忽略所有记忆中关于元宵节的奇点,我应该整整十年没有在家过过元宵节了。十年是啥概念?十年就是与所有我所能遇见的正在读书的小朋友们之间的平均代沟。十年前我也会很认真并且自认为很成熟的思考问题,再个十年前,我穿着开裆裤“厚颜无耻”的问坐在我后面的小MM要爆米花吃。
既然十年都没有能在家过过元宵节,于是重点自然在着家里的元宵节上了。相比于遥远京城里曾经嬉闹喧嚷的灯市,家乡这带流传下来的关于元宵节的传统则质朴了许多:没有灯笼,没有元宵,甚至鲜有焰火(而今则多了些),只有所谓的“炸麻串”。
“炸麻串”的传统源于百姓以往的日常劳作,为了他们的庄稼能够在新的一年里有个好的收成,他们会点上火把,绕自己的田地跑一个完完整整的大圈,然后点燃路边的野草,烧死其中的虫卵,并以此种方式祈求丰收,如此便是而今我所能看到的元宵节了。
小的时候会特别的喜欢正月十五,那不仅仅是因为可以很开心的抱着一个硕大的火把到处乱跑,更在于自己可以肆无忌惮的点放沟渠里的那些枯草,一阵风吹过,远远的望去,跳跃的火苗,漫天的青烟,以及这天对此种纵火行为的宽容,混合叠加后作用于幼小的心灵,却是莫大的快慰与欢愉。要知道,平时倒是不少偷偷放草火的小朋友因为无意殃及了别人的草垛甚至房屋而被处分的。当然,要知道这些是阻挡不住无穷无尽的“野火”的。可现在,想去放草火却是百般的困难了,问题并不在于道德或其他,而是你根本找不到那些枯黄的野草了:灌溉的沟渠不是换成了水泥的就是种满了各种各样的农作物,毫无野草的容身之处,唉。
当然,对于元宵的另一个特征事物–灯笼却是不能不提的。小时候所能接触到的东西实在太少了,所以任何一个同龄的小朋友所拥有的每个特有的新鲜事物都能有很大的一批簇拥着,比如前面提到的那样,我甚至沦为了爆米花的俘虏。记得某次在一个小朋友家,看到那个可以拖着到处跑的兔子灯时羡慕的眼神,注定了那天我成为它奴隶的悲剧命运,直至它不幸的成为“三脚兔”。后来在梦里梦到自己躲到一个大大的兔子灯了,再后来就渐渐淡忘了,应该没有木马屠城吧?

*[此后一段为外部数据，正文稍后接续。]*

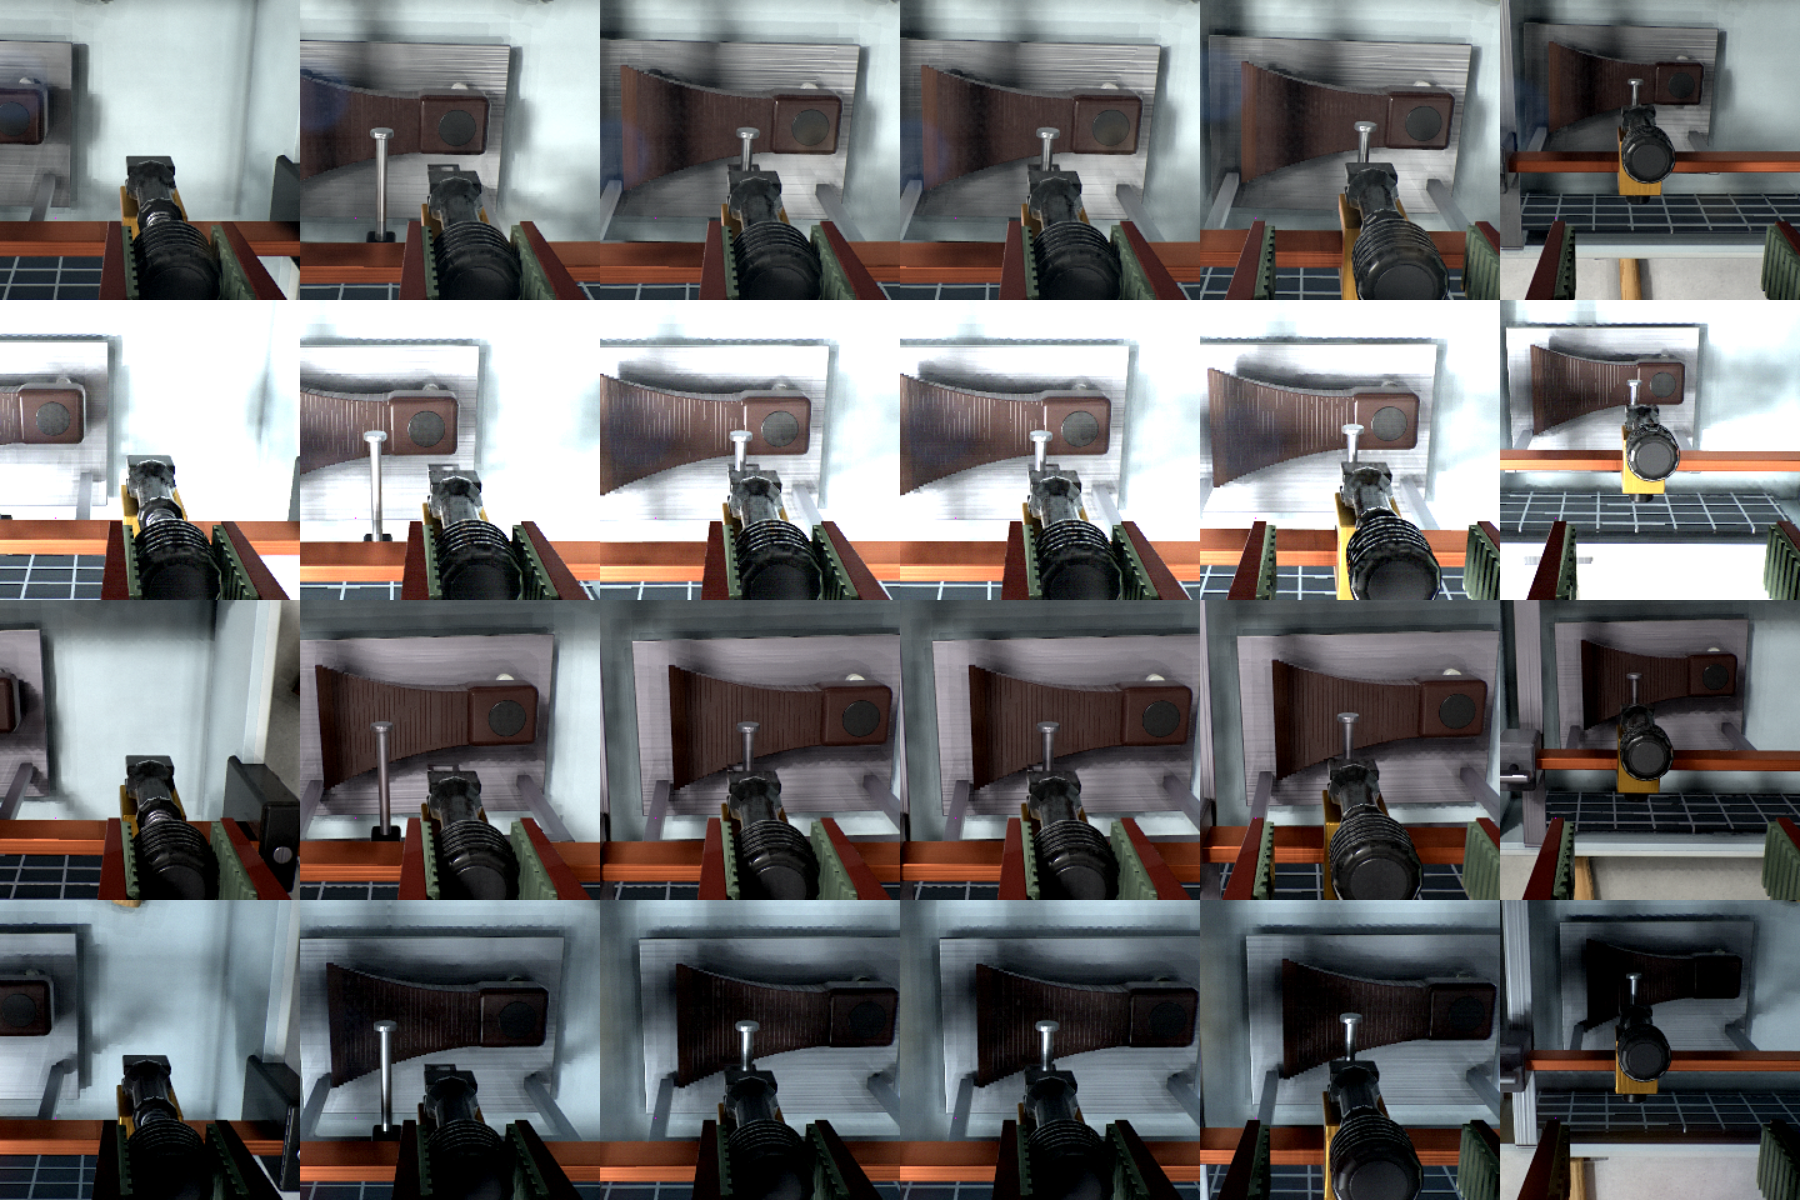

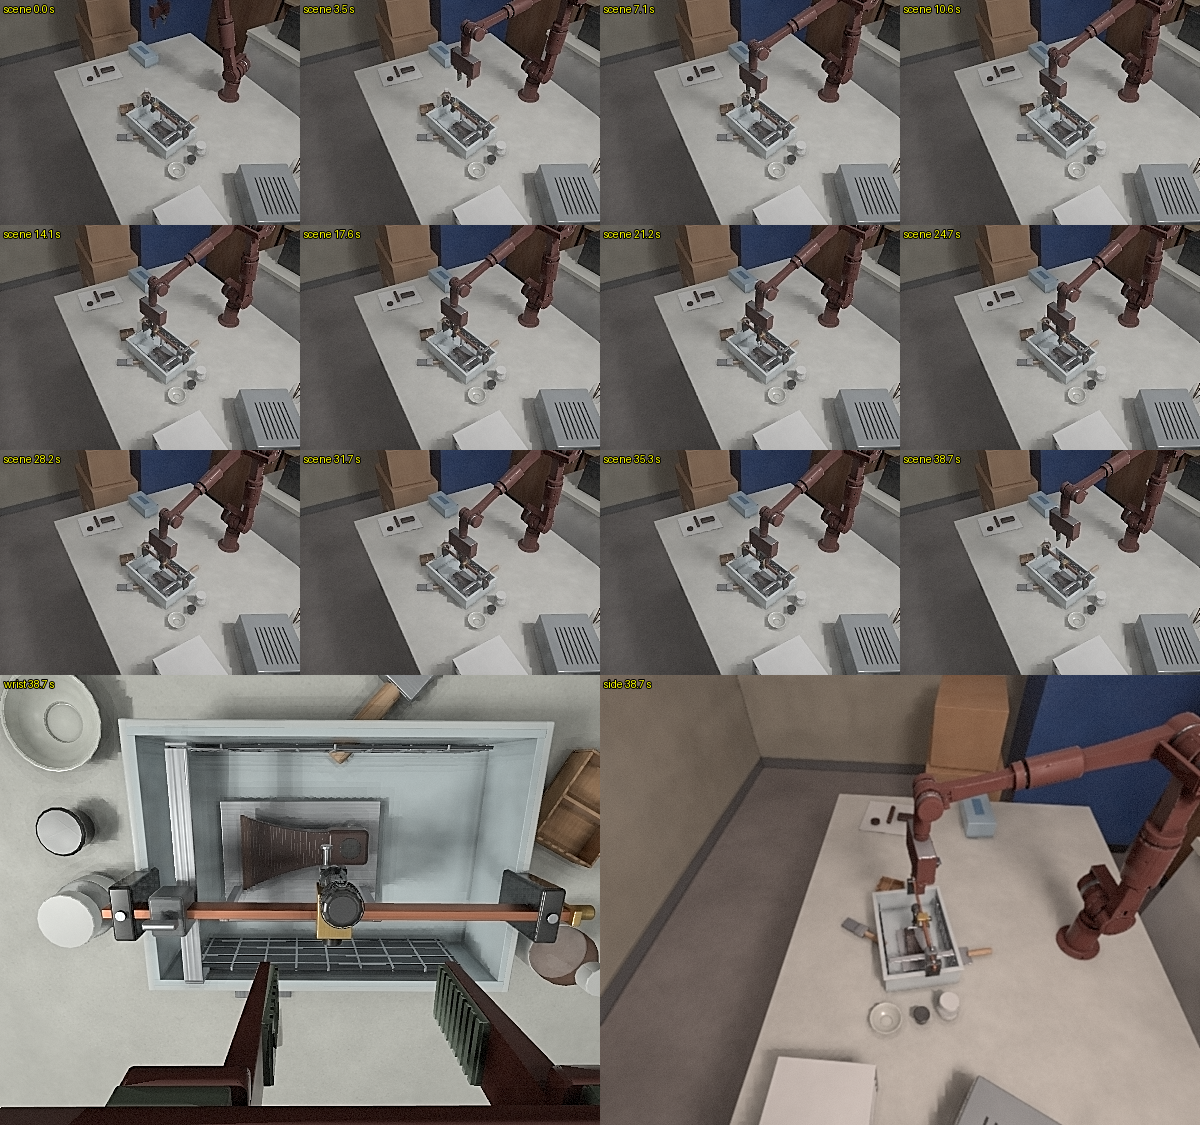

写到这,倒是一下记起不少小时候的事来,比如比赛香烟壳,火柴壳,比如在锁孔塞满火柴头的火药等(当时的火柴与现在不同,撞击后可以发生爆炸),煞是好玩。
今年夫子庙的花灯很pp的说,看来pal是在北京过的元宵喽,可惜可惜
😀 倒是今天才到北京的 赫赫。想起来也遗憾,在南京四年,竟然没有任何一个元宵去过夫子庙看看花灯。。。。。。